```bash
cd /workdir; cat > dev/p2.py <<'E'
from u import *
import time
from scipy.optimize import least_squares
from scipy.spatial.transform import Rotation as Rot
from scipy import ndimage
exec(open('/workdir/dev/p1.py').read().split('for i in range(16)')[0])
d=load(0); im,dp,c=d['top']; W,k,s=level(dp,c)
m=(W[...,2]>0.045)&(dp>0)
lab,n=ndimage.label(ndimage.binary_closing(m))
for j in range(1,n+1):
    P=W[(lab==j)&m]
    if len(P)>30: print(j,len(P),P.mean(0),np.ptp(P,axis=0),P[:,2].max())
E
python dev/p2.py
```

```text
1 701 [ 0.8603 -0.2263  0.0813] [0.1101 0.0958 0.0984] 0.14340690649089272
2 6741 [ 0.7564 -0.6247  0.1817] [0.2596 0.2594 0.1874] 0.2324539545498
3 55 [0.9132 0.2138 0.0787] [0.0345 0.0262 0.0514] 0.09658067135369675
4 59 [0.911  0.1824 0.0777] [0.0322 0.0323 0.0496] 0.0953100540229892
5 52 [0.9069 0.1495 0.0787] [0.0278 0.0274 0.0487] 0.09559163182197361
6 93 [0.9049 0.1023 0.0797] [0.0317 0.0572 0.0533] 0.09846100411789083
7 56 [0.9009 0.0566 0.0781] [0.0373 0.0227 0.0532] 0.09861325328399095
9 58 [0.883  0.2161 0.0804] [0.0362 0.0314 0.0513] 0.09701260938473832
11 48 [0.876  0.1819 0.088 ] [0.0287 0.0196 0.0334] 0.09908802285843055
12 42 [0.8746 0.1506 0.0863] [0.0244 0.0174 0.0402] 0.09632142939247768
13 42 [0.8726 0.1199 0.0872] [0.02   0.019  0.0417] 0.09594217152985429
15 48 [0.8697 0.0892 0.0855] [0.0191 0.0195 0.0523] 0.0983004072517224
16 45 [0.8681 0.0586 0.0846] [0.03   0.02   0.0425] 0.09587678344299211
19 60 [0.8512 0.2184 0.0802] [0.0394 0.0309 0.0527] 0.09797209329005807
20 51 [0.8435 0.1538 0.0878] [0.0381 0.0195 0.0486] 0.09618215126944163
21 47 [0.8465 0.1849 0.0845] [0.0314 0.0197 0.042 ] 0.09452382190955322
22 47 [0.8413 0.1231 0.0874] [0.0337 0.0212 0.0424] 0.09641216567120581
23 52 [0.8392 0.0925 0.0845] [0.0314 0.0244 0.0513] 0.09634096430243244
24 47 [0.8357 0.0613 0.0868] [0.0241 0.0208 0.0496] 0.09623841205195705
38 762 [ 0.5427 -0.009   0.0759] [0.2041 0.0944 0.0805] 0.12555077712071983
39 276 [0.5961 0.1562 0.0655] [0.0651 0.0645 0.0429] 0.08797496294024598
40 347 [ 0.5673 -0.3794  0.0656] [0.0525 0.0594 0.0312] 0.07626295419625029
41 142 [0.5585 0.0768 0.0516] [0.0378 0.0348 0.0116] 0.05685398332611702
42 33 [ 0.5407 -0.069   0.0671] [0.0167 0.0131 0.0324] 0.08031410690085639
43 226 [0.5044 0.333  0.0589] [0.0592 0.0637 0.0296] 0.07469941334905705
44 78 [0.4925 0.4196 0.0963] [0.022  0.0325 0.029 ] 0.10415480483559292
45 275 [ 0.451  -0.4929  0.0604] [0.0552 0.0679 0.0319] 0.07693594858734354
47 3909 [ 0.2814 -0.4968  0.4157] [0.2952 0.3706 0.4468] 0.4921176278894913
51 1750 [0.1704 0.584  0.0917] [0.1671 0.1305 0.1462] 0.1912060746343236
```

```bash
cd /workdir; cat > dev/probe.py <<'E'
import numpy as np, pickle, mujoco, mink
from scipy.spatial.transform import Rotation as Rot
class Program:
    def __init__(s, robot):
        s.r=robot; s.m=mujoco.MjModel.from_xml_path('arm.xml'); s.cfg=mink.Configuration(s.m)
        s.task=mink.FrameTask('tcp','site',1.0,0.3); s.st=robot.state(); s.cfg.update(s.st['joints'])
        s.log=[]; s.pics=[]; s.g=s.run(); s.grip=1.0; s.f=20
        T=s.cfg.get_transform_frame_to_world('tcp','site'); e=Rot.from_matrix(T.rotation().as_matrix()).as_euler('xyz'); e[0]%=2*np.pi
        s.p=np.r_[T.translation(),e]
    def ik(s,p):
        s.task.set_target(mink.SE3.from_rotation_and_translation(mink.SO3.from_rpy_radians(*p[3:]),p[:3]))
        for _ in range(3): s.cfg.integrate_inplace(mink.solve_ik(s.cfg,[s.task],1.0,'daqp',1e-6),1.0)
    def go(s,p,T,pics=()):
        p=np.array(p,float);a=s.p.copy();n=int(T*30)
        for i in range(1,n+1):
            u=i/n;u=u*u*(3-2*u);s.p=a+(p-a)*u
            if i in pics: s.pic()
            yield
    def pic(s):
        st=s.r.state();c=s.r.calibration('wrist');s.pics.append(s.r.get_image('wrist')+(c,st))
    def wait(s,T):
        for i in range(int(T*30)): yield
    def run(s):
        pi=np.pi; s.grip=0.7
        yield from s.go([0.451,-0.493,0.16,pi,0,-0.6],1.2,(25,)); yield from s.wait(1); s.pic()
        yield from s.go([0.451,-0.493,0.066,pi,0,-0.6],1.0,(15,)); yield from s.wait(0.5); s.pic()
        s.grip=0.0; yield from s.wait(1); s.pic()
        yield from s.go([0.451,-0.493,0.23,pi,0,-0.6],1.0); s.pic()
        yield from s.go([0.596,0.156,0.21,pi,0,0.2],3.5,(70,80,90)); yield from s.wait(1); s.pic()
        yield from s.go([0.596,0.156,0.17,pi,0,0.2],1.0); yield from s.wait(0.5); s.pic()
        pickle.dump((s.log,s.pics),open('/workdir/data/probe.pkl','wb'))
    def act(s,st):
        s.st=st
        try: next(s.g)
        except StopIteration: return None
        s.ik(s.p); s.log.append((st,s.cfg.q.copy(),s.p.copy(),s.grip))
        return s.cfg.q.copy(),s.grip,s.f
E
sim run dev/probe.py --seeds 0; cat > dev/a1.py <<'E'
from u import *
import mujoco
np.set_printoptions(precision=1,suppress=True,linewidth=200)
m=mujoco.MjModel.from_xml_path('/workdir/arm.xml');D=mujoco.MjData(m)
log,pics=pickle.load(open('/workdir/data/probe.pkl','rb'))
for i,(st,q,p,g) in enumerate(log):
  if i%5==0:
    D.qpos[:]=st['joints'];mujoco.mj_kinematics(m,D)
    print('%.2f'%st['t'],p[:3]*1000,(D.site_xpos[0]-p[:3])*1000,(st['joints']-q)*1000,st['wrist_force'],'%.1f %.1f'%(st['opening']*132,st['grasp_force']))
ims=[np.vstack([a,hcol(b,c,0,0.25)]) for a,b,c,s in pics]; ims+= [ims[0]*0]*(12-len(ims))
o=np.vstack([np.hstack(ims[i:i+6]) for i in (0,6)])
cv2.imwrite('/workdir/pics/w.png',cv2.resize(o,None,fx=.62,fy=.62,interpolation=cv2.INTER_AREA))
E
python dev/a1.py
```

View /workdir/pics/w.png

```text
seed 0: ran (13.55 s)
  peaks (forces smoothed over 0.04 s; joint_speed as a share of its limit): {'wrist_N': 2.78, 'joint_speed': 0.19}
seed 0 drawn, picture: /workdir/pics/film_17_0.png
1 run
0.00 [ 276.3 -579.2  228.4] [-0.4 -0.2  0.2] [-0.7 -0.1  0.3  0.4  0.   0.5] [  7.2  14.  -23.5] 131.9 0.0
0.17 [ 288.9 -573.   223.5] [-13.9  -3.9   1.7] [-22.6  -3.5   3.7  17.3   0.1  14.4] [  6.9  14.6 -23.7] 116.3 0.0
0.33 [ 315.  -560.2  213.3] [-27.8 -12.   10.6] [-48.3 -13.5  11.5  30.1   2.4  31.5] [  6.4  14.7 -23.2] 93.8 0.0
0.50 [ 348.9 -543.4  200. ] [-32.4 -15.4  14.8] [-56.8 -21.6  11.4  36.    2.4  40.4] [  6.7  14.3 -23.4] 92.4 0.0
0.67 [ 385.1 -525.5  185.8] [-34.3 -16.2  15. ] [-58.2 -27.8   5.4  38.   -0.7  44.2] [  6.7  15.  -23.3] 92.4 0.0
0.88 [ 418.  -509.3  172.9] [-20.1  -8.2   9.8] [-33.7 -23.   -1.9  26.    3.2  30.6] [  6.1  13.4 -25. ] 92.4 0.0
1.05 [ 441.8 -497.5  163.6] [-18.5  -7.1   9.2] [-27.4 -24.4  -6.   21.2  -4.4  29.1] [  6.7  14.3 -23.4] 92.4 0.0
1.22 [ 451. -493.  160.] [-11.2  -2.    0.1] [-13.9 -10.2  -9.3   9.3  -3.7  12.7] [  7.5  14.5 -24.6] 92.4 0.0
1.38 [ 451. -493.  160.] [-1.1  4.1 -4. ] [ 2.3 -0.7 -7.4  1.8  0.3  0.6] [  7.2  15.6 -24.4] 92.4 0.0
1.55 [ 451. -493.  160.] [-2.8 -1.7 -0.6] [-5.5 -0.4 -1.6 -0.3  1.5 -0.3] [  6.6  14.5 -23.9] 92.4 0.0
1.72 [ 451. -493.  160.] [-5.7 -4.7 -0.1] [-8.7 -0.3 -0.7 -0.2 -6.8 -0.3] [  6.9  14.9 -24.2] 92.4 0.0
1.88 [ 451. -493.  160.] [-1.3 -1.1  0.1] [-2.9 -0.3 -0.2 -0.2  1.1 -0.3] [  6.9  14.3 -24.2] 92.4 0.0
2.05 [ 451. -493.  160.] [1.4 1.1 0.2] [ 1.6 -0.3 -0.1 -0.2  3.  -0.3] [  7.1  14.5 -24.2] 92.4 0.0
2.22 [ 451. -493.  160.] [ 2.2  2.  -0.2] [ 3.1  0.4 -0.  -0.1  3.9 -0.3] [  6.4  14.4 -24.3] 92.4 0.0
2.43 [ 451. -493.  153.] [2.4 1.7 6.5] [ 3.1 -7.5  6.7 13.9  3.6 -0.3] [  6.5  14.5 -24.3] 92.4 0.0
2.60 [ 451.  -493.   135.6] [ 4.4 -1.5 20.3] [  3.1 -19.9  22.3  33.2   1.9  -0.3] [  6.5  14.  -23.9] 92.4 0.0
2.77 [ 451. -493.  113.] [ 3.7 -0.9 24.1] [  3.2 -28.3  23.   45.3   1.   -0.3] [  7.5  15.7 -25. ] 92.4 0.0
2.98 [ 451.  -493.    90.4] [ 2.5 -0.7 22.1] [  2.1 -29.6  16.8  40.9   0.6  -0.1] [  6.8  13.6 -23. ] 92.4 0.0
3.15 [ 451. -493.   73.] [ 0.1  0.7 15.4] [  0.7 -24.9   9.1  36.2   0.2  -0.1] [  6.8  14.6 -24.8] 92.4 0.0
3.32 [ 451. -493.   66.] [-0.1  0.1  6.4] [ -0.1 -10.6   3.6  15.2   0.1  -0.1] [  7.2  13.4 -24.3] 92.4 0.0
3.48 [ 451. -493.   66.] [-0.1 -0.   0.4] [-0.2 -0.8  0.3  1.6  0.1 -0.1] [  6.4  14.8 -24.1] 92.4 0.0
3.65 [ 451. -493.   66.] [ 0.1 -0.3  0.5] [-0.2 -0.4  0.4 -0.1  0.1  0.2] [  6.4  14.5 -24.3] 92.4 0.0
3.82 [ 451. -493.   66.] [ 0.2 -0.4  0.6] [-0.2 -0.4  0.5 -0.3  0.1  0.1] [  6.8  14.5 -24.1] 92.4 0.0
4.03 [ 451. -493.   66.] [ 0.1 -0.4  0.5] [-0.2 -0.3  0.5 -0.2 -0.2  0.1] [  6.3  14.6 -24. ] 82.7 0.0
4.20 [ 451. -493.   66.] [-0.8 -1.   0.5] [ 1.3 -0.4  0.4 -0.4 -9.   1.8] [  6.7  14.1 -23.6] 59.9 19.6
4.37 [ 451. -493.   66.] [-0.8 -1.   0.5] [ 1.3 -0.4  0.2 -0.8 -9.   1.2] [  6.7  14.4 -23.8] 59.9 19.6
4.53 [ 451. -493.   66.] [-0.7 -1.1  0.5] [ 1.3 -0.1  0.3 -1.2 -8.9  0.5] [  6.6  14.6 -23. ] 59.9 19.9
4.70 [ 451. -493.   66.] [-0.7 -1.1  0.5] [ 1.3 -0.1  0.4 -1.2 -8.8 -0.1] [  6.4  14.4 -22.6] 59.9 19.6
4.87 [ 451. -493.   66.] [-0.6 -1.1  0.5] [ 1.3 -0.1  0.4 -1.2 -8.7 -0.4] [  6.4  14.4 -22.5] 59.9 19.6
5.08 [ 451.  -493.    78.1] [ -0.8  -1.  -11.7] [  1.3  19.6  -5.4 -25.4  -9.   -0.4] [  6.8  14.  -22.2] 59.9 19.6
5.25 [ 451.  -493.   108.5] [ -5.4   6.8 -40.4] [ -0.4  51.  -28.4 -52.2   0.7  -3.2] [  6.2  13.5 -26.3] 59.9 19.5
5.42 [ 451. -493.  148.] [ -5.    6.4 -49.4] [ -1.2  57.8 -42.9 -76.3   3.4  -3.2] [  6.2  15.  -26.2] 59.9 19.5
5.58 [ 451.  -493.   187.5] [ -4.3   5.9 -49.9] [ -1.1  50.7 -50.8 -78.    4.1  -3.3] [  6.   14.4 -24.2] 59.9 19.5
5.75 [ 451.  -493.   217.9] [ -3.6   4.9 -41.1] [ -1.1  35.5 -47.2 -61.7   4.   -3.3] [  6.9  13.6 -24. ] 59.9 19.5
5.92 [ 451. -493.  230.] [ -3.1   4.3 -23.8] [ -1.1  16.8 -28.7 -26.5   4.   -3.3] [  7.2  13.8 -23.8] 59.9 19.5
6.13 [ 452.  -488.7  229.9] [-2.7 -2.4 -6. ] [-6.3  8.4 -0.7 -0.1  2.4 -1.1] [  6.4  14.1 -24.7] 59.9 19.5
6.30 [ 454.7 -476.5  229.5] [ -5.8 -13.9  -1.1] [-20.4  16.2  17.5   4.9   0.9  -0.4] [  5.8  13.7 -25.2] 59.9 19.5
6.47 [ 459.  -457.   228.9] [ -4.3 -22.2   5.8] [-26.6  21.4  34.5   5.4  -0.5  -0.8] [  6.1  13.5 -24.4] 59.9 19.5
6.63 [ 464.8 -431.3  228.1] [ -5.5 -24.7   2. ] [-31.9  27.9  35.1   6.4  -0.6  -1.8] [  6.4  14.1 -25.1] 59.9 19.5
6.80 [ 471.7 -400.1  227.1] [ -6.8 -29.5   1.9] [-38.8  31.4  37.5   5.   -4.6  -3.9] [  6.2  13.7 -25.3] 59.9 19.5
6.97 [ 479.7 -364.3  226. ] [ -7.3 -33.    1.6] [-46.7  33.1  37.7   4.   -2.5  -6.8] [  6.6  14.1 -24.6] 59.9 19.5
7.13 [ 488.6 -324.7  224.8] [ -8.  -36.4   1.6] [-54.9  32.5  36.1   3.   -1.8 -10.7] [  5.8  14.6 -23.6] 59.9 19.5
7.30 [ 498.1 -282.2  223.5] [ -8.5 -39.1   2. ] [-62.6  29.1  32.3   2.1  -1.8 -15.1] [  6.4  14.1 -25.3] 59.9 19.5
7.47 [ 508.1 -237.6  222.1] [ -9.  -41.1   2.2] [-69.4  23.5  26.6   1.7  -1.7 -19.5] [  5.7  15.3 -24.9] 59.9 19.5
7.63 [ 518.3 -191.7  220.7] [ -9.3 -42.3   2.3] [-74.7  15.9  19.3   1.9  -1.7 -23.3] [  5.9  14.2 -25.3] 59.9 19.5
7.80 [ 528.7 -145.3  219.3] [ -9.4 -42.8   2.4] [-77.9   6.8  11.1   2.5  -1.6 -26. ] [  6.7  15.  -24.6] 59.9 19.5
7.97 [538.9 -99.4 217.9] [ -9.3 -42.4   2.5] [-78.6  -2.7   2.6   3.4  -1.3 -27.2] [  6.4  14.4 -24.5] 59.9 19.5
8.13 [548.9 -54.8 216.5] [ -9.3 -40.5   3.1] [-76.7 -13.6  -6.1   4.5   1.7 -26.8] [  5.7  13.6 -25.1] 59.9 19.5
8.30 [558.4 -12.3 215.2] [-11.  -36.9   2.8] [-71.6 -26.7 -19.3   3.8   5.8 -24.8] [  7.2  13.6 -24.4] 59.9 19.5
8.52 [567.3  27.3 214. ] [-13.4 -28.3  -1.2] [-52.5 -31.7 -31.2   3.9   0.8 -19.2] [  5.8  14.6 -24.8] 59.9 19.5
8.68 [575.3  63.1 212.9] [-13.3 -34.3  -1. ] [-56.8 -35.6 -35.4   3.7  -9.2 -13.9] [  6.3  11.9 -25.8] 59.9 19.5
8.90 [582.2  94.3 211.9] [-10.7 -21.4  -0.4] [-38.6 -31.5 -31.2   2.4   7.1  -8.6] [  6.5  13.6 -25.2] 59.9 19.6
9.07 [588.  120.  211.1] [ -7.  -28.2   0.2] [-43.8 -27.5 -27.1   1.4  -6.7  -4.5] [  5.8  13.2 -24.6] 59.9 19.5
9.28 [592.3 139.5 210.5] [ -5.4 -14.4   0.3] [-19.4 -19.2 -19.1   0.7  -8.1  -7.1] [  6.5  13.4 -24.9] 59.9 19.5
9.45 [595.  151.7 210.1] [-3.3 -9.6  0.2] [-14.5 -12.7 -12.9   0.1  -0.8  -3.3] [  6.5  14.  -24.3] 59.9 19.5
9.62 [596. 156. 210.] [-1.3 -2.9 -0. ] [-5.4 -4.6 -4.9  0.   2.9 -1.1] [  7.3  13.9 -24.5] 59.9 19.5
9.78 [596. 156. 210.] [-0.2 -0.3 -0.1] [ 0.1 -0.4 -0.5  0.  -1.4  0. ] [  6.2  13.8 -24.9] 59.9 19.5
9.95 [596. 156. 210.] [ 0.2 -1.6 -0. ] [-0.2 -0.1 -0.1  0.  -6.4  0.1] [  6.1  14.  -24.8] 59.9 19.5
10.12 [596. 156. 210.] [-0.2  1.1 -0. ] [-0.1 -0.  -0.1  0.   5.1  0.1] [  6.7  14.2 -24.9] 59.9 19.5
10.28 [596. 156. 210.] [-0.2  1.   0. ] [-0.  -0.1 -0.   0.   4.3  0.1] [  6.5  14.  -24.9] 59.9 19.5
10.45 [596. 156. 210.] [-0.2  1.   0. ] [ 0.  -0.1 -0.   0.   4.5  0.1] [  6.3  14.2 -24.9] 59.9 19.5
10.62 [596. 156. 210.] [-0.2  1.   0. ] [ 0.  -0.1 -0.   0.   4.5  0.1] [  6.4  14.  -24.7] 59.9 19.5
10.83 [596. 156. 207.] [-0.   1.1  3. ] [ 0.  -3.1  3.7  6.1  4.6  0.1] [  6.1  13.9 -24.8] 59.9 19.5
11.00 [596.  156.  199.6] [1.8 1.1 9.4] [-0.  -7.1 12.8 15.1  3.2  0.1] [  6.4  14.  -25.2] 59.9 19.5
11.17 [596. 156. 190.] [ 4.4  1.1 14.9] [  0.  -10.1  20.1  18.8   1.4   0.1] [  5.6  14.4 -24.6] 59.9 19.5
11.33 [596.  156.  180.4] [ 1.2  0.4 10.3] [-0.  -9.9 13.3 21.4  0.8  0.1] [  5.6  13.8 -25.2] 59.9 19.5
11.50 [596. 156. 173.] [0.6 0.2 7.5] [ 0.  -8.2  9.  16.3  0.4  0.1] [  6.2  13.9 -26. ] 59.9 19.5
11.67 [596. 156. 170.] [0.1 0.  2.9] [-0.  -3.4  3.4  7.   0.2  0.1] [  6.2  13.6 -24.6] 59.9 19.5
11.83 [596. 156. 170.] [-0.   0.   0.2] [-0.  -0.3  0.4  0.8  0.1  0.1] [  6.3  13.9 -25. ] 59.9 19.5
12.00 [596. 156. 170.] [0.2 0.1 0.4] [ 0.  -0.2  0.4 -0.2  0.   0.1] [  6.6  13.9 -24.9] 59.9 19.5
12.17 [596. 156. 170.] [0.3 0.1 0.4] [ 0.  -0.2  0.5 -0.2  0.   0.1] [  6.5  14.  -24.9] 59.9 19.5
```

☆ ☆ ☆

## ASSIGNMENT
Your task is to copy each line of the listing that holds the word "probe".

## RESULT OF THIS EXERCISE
cd /workdir; cat > dev/probe.py <<'E'
        pickle.dump((s.log,s.pics),open('/workdir/data/probe.pkl','wb'))
sim run dev/probe.py --seeds 0; cat > dev/a1.py <<'E'
log,pics=pickle.load(open('/workdir/data/probe.pkl','rb'))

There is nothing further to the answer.